The king looked surprised, his cracked lips spreading in a brief moment of awe, as he lifted a small chalice to his lips and acted as though he was drinking. Clarice, however, having looked in the cup knew this was some sort of ploy - a way of belittling her, or trying to seem as though her own issues of boredom were secondary to his desire for hydration.

“I need more - I need fiction, and stories to fill my mind. You would sooner have me sit alone, filing through the thoughts in my mind and reliving the past week of a broken girl?”

“I shall speak with the Dawn’s. They document the history,” Gerod said. “I was planning to rebuild bridges with them anyway.”

“I have no desire to read more history - I’ve read all the interesting times, and I have little interest in reading bureaucratic doctrine and laws formed between small lords and dead kings.” Clarice explained to him. “Surely there is a store in your city that can fill my need for escape.”

“You need not tell me about your need for escape, trust that I feel far guiltier about what I’ve done to you than I have for any other mistake I’ve made,” Gerod said with a sincere tone. “You can get books in a short time from now on your own. In two days’ time, perhaps. Until then, you will need to make do with what you have here.”

She asked about the book she’d read the night before. “Gerod, do you know any writers or readers with the initials ‘PD’”?

“No, but if he was filling up the margins of a book, it’s safe to say the ‘D’ stands for Dawn - that family has been around longer than the city, and have documented the history of our continent longer than that.”

She accepted Gerod’s words and began to eat the eggs that she hadn’t noticed being placed before her by Stephen, the cook.
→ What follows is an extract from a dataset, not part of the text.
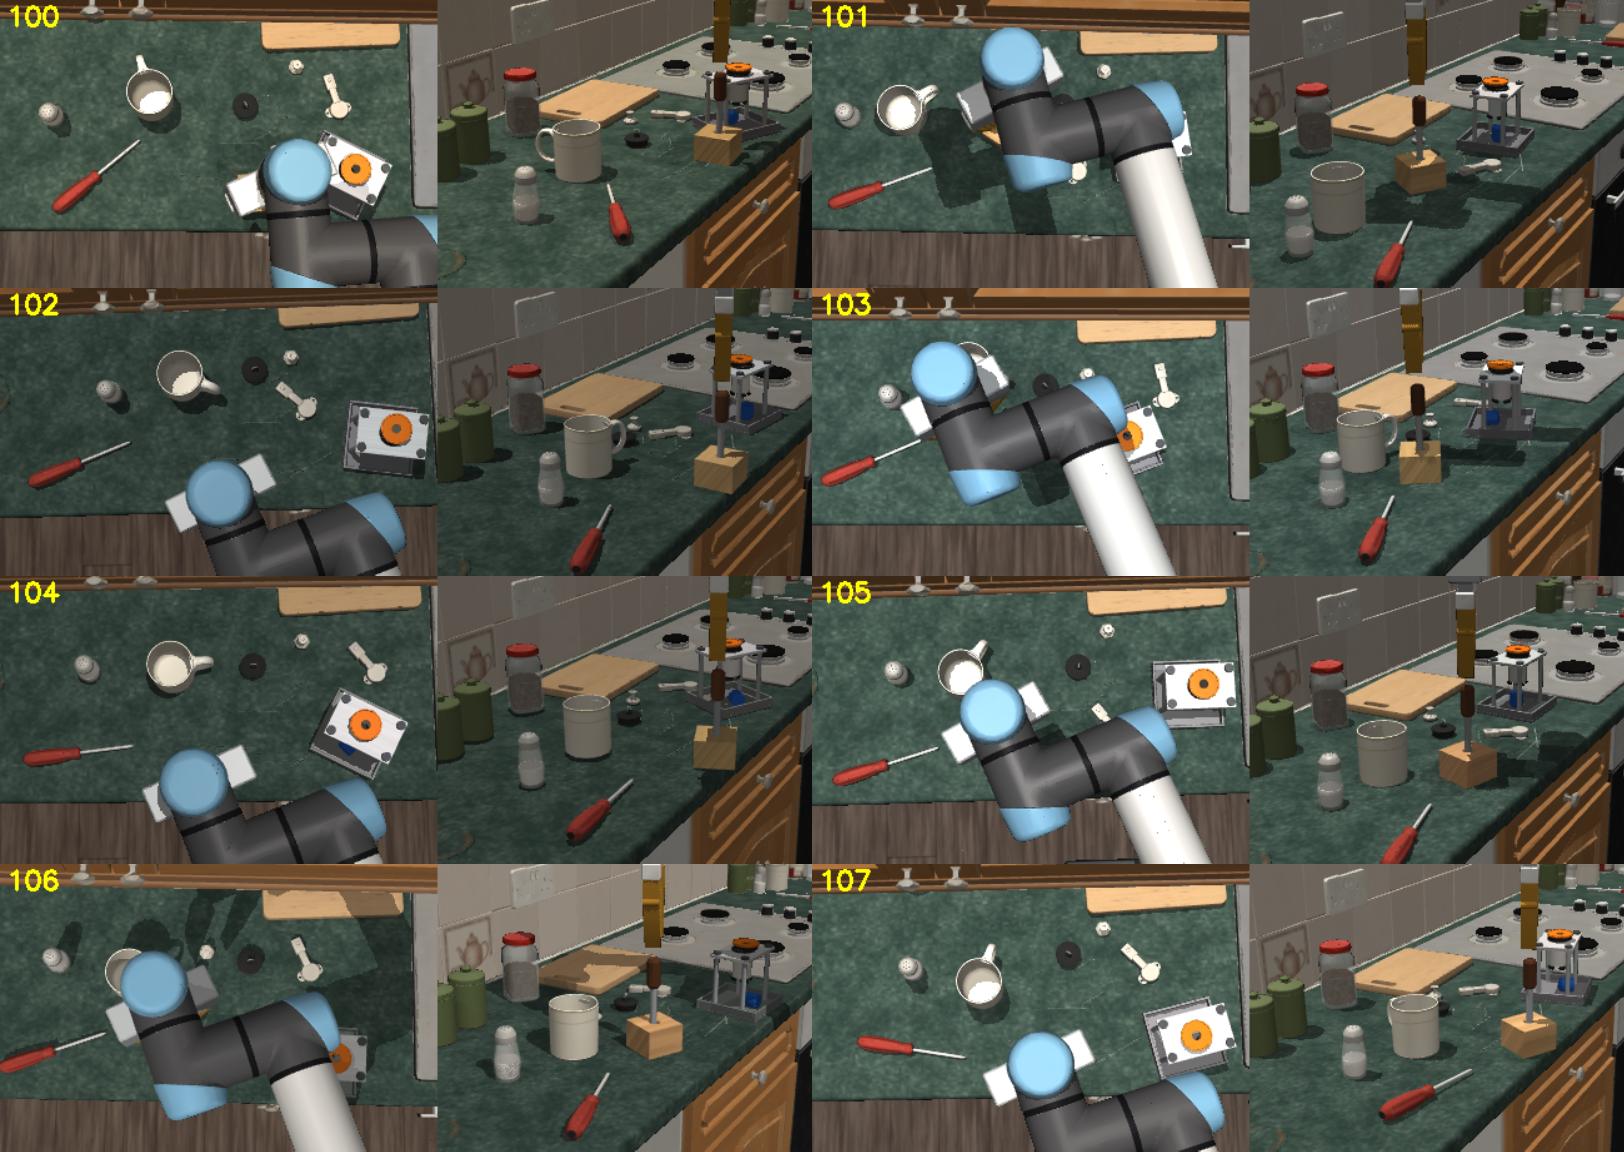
The eggs were a scrambled mess, but the thin cuts of salmon that lay beside them thrilled her - she’d never had her favourite fish with breakfast, but she was anxious to see how it worked.
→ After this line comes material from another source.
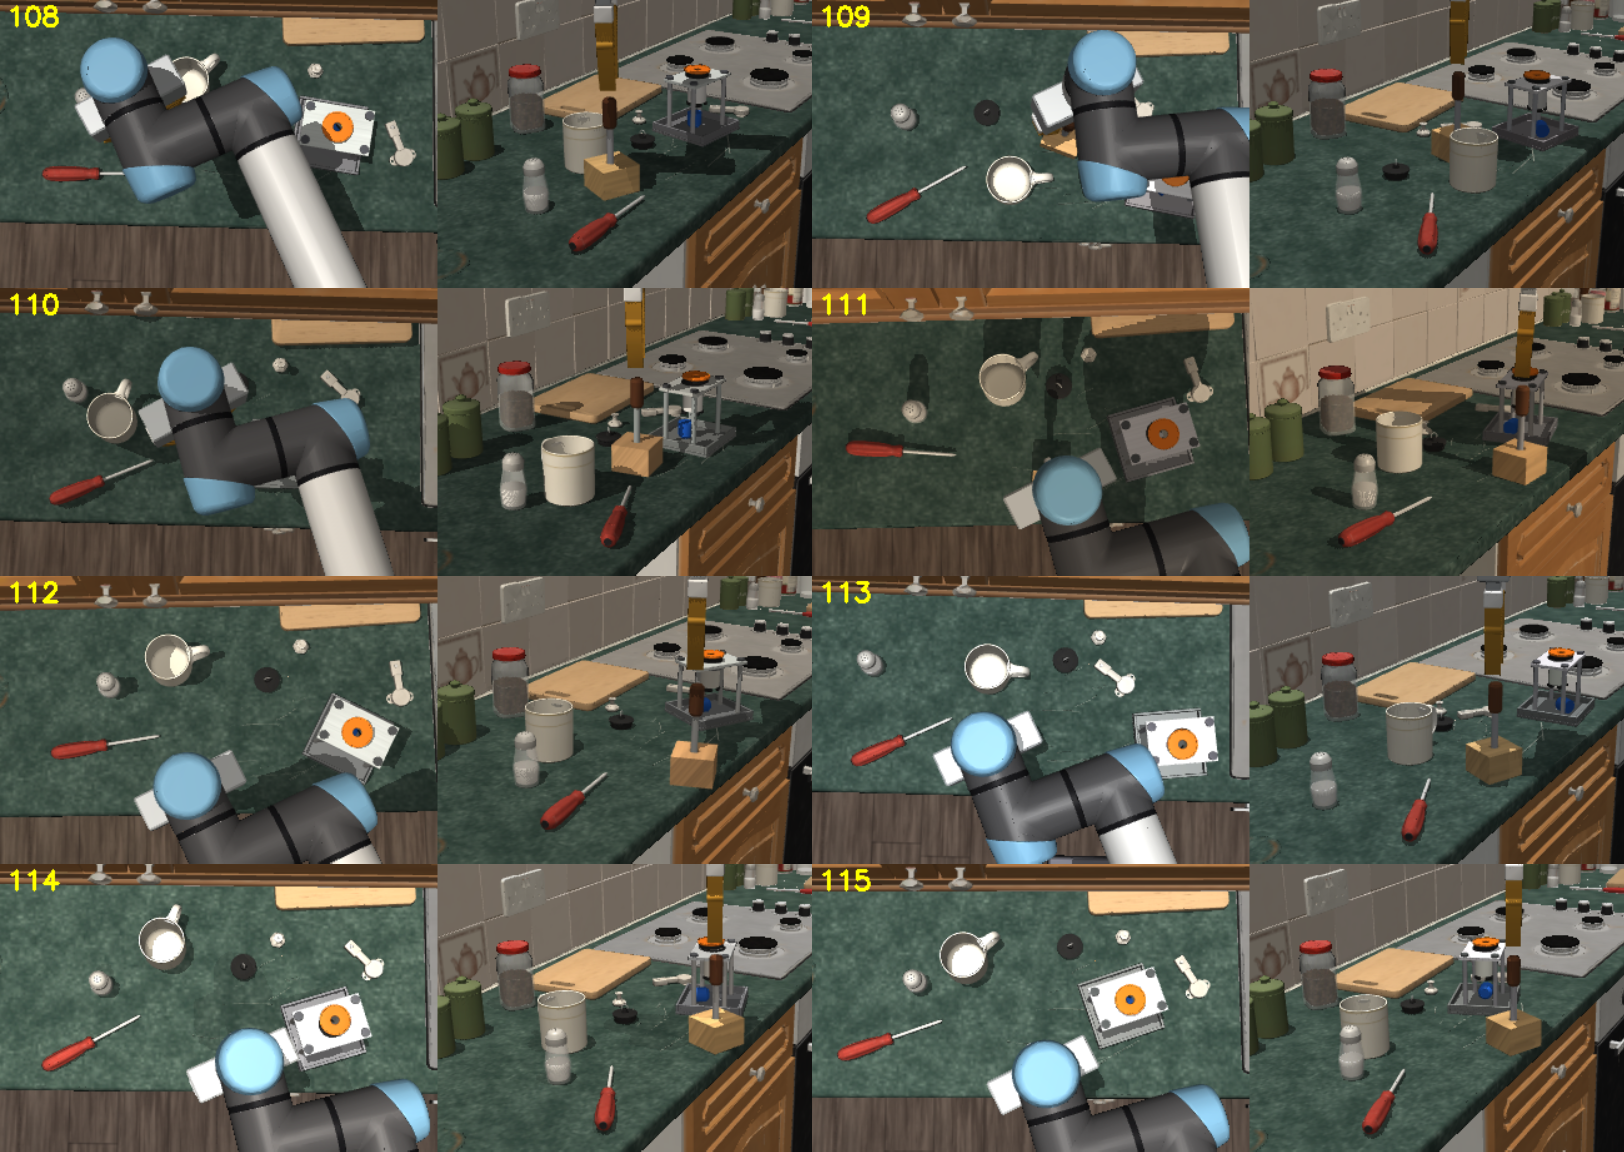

Gerod left the room as she began to eat, and by the time she was finishing, he burst back in with a small stack of books perched beneath his bony arm.

“These should hold you over, I hope. Some legends I read as a boy - I had them tucked away beneath some clothes in my wardrobe. Be careful with them, these are the copies my teacher gave me when I was young, and it would wound me greatly to see them harmed.

Clarice smiled for the first time since she’d lost her magic. She quickly finished her salmon and ran out of the room, leaving the eggs behind, with the books held close to her chest. She flew into her room, grabbing a few new candles before, and planned not to leave it for the next two days, when she would be sent off into the city.